Vavi was speaking at the National Union of Metalworkers of SA's (Numsa) political school in Benoni, titled the Mbuyiselo Ngwenda Brigade. Ngwenda was Numsa's former general secretary. Vavi said he was speaking as a friend and neighbour of the late Ngwenda.

 

He said in the first years of democracy, Ngwenda fought against letting national office bearers in the Congress of SA Trade Unions serve on the African National Congress's NEC. He initially disagreed with Ngwenda, but later changed his mind. "[This is] not because I am a counter-revolutionary, or oppositionist, as everyone is saying, but because I felt that you have to at least spare the office of the general secretary or president," he said. 

 

 

"Those two should continue to speak only wearing the face and hat of the mandate they have received from the union." Cosatu president Sidumo Dlamini was voted in as an NEC member at the ANC's last conference in Mangaung.
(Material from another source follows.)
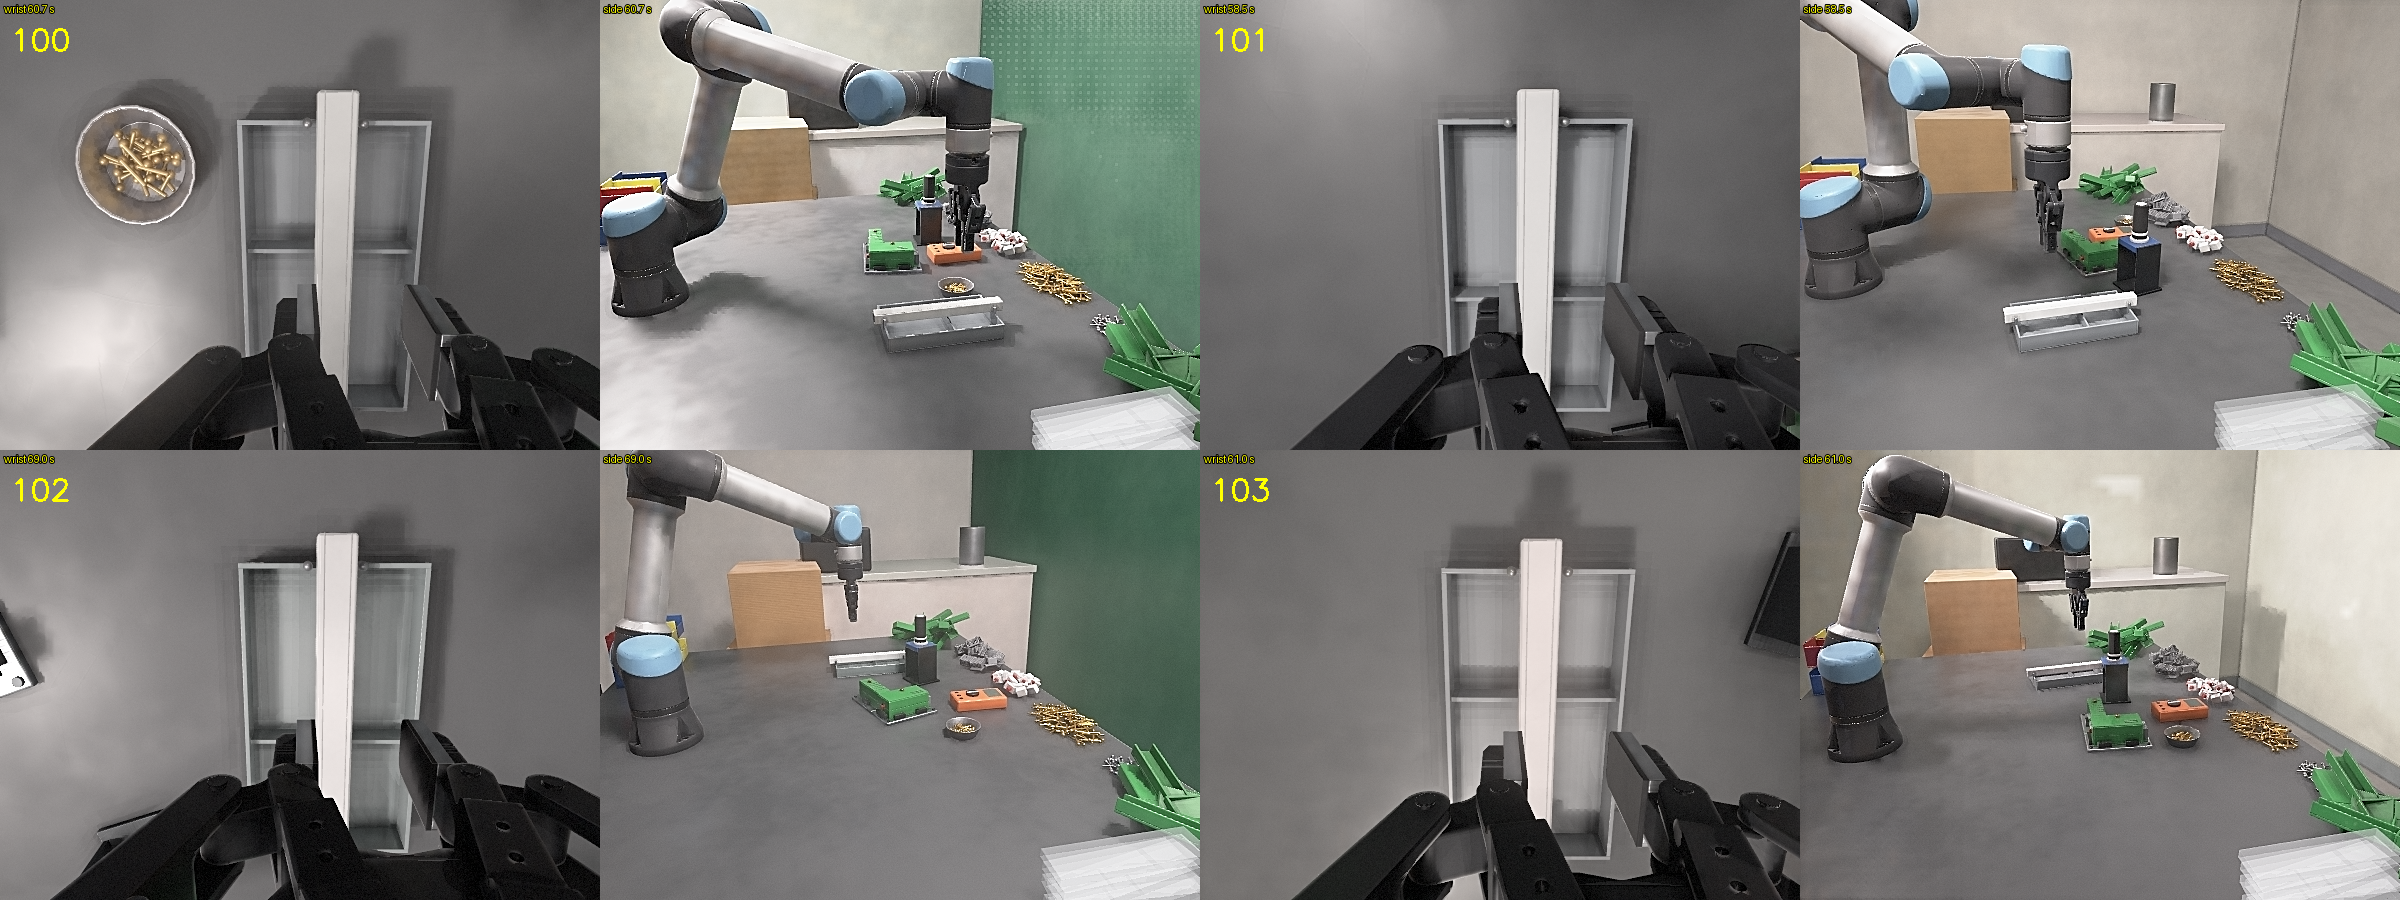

Vavi said not standing for an NEC position was not a new decision for him. "It is about a principle guaranteeing the independence of the trade movement; it is also about eliminating any confusion," he said.

 

 

"My detractors now say that this man, because he does not want to stand, is because he has ambitions to be the leader of his own political party... or maybe [wants to be] in [Mamphela Ramphele's party] Agang... and he is in the Americans' pocket. That is the politics of today." Vavi said Numsa had returned to the way it was when Ngwenda was general secretary. "[It is] defending the principle of a militant, independent, and fighting federation," he said.

 

 

"This is against attempts to blackmail us to agree to be a conveyer belt whose main responsibility will be to explain to workers why they remain workers after 20 years of democracy... without decent work, [and are] exploited." He said unity in Cosatu was "sacrosanct". "We must fight and die, for the unity of the federation," Vavi said.  "But unity is on the basis of achieving an independent... Cosatu and nothing else."

 

 

He said the tripartite alliance between Cosatu, the SACP, and the ANC was not maintained for "sentimental reasons". "We are maintaining it as a weapon in the hands of the working class to help transform our society so that we realise all the goals of the national democratic revolution." A Cosatu central executive committee meeting is being held this week, at which Vavi's fate in the federation will reportedly be finalised.

 

 

On Friday, Vavi said he was joining Numsa's court bid to have the last central executive meeting, which decided on his suspension, declared "unconstitutional". He also wanted final relief to review and set aside the decision to suspend him and institute disciplinary proceedings. Last month, Cosatu announced that Vavi had been put on special leave pending the outcome of a disciplinary hearing relating to an affair he had with a junior employee. In July, the employee accused him of rape. He said he had a consensual affair with her. The woman subsequently withdrew a sexual harassment complaint against him.